Since you’re probably not a big fan of most of the mundane activities that make up everyday life, you’ll be glad to know that a great way to improve your balance is preventing the weightlifting you should do two or three times a week to become another one of them. Simply do most of the exercises you do for your upper body while standing on one leg.
Without delving too deeply into the brain-damaging science behind its benefits – like the difference between efferent and afferent messages produced by your motor neurons and sent and received by your brain – “Why a Leg?”, an article by Mark Fisher, owner of Mark Fisher Fitness in New York explains why this works.
Lift one foot off the ground just before you begin your first rep of the given exercise, Fisher explains, and you now have to resist the movement before creating it. A muscle group called the lateral subsystem gets “in gear” to do this, keeping your legs, hips, and spine in place.

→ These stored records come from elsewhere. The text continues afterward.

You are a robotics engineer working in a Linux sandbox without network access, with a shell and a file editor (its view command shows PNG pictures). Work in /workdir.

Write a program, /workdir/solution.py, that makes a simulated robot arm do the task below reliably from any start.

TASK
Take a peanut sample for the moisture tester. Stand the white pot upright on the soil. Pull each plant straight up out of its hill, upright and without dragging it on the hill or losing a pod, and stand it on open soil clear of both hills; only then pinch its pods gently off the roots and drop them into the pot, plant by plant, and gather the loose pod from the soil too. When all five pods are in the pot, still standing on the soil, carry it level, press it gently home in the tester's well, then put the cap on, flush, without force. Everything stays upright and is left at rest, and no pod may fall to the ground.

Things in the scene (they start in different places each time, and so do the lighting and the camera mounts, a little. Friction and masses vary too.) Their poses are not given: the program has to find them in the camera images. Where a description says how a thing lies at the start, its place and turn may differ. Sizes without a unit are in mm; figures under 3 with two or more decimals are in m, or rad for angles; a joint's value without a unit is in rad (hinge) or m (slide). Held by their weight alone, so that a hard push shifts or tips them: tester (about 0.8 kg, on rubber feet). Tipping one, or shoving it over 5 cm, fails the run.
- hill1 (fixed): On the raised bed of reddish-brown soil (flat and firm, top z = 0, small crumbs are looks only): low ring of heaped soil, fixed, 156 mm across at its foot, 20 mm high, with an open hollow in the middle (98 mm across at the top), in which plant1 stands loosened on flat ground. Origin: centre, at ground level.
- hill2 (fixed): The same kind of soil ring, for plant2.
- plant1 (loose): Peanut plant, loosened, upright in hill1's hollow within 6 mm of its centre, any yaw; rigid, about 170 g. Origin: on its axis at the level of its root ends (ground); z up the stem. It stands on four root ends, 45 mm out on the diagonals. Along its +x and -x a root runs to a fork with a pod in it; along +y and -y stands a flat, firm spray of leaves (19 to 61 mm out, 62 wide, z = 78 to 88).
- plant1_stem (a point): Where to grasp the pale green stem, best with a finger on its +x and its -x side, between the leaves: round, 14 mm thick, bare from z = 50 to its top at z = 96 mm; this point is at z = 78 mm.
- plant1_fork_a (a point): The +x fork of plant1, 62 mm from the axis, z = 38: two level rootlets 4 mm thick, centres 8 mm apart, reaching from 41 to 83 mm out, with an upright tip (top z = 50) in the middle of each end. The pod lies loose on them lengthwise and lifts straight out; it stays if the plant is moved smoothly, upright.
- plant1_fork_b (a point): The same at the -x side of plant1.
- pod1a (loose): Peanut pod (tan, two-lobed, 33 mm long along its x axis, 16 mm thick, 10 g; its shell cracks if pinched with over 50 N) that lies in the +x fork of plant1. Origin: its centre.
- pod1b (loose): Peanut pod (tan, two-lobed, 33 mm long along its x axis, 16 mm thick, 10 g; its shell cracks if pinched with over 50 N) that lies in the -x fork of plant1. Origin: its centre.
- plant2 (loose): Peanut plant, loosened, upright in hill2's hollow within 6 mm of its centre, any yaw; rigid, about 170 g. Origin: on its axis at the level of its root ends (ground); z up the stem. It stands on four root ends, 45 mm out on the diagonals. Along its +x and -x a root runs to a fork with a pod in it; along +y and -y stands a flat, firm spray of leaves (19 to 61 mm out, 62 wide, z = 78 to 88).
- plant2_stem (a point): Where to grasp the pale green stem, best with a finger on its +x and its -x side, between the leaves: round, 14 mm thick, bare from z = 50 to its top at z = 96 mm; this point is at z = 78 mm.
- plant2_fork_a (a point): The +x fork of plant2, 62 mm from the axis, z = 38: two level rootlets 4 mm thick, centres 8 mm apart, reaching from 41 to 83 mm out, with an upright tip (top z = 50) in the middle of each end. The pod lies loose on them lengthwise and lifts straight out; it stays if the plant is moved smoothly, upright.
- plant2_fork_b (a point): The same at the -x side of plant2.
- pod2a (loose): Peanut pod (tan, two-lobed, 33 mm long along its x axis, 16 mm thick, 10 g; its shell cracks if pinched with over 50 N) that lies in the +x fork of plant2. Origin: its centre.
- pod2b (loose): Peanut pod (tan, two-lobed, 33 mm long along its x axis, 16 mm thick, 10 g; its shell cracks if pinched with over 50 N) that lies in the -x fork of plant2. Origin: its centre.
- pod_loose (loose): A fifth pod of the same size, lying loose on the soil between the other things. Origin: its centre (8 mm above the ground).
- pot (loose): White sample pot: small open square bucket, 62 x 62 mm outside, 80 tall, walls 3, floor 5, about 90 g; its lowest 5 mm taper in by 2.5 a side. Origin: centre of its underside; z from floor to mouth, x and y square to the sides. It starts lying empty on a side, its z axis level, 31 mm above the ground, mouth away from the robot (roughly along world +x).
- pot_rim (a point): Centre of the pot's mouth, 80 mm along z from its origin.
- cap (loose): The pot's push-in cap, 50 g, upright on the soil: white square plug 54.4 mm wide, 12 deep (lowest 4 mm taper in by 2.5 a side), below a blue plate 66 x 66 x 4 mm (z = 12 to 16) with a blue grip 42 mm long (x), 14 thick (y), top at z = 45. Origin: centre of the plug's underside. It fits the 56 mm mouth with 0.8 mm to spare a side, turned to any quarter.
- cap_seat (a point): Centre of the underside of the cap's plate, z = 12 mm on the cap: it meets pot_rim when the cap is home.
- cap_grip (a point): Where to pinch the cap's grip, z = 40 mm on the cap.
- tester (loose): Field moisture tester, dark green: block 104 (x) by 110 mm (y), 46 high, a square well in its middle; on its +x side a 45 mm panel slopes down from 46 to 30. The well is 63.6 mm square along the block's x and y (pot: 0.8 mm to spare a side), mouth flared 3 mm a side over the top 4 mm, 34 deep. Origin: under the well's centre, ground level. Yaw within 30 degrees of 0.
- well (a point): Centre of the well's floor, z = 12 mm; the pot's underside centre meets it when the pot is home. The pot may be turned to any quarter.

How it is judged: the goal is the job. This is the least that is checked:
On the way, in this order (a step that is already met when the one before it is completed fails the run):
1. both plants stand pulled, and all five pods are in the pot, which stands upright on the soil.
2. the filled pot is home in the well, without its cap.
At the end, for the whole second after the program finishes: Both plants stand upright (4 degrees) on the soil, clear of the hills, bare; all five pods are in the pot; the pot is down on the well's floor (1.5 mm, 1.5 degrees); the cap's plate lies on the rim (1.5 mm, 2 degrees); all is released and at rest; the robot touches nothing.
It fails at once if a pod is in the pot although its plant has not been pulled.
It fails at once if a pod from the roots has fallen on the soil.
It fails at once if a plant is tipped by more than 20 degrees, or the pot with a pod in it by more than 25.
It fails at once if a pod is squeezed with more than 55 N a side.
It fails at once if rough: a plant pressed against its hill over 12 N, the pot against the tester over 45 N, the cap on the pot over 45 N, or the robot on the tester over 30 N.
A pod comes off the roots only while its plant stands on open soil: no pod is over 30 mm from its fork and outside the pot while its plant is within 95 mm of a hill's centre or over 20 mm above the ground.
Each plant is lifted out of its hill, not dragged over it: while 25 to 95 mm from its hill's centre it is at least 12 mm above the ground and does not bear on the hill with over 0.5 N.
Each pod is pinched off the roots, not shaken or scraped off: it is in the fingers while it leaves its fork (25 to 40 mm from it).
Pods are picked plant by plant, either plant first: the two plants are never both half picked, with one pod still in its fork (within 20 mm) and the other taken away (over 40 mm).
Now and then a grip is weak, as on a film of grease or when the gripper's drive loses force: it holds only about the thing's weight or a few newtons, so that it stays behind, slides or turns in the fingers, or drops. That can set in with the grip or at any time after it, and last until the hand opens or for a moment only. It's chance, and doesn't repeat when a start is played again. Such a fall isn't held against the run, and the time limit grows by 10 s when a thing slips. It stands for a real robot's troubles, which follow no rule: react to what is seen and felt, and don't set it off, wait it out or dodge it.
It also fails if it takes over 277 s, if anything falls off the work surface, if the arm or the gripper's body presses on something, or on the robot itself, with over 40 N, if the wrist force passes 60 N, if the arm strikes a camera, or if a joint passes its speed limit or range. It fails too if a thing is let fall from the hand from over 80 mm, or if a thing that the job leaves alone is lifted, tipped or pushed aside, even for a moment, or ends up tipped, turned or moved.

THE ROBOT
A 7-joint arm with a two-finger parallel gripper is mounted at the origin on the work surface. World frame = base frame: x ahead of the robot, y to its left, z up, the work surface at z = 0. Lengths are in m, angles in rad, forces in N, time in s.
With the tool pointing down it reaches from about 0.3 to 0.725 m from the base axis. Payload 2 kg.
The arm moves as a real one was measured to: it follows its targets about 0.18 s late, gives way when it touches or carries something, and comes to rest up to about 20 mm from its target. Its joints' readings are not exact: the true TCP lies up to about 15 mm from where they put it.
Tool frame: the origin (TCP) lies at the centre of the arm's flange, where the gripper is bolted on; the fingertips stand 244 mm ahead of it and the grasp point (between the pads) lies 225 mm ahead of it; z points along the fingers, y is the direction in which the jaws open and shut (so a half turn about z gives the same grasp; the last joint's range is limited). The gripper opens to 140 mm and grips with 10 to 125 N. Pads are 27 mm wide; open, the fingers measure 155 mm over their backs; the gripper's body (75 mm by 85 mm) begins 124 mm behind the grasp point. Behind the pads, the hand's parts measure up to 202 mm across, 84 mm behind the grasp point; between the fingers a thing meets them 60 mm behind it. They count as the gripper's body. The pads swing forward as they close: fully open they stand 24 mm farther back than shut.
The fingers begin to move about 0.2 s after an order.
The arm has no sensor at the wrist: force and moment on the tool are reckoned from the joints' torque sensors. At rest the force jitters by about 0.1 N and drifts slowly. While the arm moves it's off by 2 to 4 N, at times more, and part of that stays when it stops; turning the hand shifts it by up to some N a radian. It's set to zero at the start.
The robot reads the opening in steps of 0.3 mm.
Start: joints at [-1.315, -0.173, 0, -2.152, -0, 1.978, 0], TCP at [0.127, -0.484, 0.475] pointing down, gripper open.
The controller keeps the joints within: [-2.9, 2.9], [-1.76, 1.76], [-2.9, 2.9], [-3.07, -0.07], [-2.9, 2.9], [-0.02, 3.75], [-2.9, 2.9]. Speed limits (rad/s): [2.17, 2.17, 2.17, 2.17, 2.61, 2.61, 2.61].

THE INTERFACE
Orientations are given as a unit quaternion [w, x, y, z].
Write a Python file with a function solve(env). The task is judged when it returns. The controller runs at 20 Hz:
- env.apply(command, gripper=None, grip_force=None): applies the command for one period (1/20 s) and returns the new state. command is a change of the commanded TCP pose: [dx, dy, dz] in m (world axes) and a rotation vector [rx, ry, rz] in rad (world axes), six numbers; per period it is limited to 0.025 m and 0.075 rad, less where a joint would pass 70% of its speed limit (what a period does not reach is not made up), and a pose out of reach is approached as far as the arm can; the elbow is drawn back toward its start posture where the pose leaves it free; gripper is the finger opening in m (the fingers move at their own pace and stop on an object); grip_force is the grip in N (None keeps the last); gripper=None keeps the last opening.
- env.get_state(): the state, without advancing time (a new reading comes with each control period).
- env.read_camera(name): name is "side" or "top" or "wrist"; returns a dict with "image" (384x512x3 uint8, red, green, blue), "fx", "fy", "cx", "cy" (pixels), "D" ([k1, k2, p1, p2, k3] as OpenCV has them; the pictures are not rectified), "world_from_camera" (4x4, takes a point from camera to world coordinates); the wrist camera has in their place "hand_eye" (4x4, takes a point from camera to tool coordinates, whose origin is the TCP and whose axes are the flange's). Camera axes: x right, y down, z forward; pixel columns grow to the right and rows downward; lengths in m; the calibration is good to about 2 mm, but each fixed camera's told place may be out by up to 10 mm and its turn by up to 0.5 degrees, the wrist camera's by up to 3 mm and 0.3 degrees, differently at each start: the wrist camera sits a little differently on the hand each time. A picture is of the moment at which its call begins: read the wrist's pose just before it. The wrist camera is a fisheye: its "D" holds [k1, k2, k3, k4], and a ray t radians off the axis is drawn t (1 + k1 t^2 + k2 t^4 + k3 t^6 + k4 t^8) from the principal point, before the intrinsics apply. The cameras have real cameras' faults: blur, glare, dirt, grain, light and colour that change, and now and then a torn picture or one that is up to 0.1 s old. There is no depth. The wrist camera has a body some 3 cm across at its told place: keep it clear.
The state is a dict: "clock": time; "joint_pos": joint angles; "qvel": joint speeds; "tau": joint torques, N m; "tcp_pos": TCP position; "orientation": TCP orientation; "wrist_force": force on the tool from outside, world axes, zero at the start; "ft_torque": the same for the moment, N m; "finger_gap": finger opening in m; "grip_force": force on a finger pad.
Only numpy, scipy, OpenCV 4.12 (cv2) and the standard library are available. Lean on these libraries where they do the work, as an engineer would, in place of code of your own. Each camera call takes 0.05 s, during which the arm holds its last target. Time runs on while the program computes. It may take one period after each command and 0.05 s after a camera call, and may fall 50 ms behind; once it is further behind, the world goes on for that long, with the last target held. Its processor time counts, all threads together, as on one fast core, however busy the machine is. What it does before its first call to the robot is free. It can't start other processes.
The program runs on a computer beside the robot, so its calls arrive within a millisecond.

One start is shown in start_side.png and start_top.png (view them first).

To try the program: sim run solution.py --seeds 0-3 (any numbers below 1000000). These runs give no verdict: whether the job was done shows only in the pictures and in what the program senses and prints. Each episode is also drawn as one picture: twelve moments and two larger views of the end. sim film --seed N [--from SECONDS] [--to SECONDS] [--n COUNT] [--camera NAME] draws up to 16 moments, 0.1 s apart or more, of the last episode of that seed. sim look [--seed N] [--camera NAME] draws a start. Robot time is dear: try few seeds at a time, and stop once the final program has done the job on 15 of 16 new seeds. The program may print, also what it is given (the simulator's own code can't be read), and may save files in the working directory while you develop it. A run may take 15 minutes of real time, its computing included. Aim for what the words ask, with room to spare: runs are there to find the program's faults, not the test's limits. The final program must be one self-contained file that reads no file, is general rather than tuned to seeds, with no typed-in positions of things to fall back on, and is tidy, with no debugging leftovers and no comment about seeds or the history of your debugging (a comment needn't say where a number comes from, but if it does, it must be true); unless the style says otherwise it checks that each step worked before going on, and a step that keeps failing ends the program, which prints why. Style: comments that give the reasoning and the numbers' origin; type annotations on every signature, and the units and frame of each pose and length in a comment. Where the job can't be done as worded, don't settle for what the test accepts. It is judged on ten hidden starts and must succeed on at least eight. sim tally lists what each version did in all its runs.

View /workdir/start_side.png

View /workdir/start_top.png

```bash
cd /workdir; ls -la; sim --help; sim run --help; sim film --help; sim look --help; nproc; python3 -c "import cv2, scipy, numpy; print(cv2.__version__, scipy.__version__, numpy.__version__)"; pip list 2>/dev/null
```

Essentially, you’re engaging core muscles before performing an exercise that doesn’t just focus on strengthening your core.
But, as Fisher argues, a good strength workout involves as many muscles as possible, so it would behoove you to do some of the upper body work you normally do on two legs while standing on one. To prove it, I want you to stand up.
Get up right away and do the move used to perform a weightlifting exercise you’re sure to know, alternating dumbbell bicep curls — but without the dumbbells.
Do a few easy ones just to warm up and then increase the effort. Really tighten the muscles in the front of your arm.
Now lift one leg slightly off the ground while continuing the alternating motion of the arms.
Immediately you will feel your abdominal muscles and the leg you are standing on working harder. This leg may even wobble a bit, but then you will find what you are looking for.
Now, that swing is why single leg lifts for your legs haven’t been mentioned yet. Because that swing is sure to increase if you try any variation of single-leg dumbbell squats or deadlifts – although all are really effective ways to work the quads, hamstrings and hamstrings. buttocks.
So if you’re really up for a challenge, try both. At first, just use your body weight and work inside a squat rack or have something sturdy nearby that you can hold on to for standing.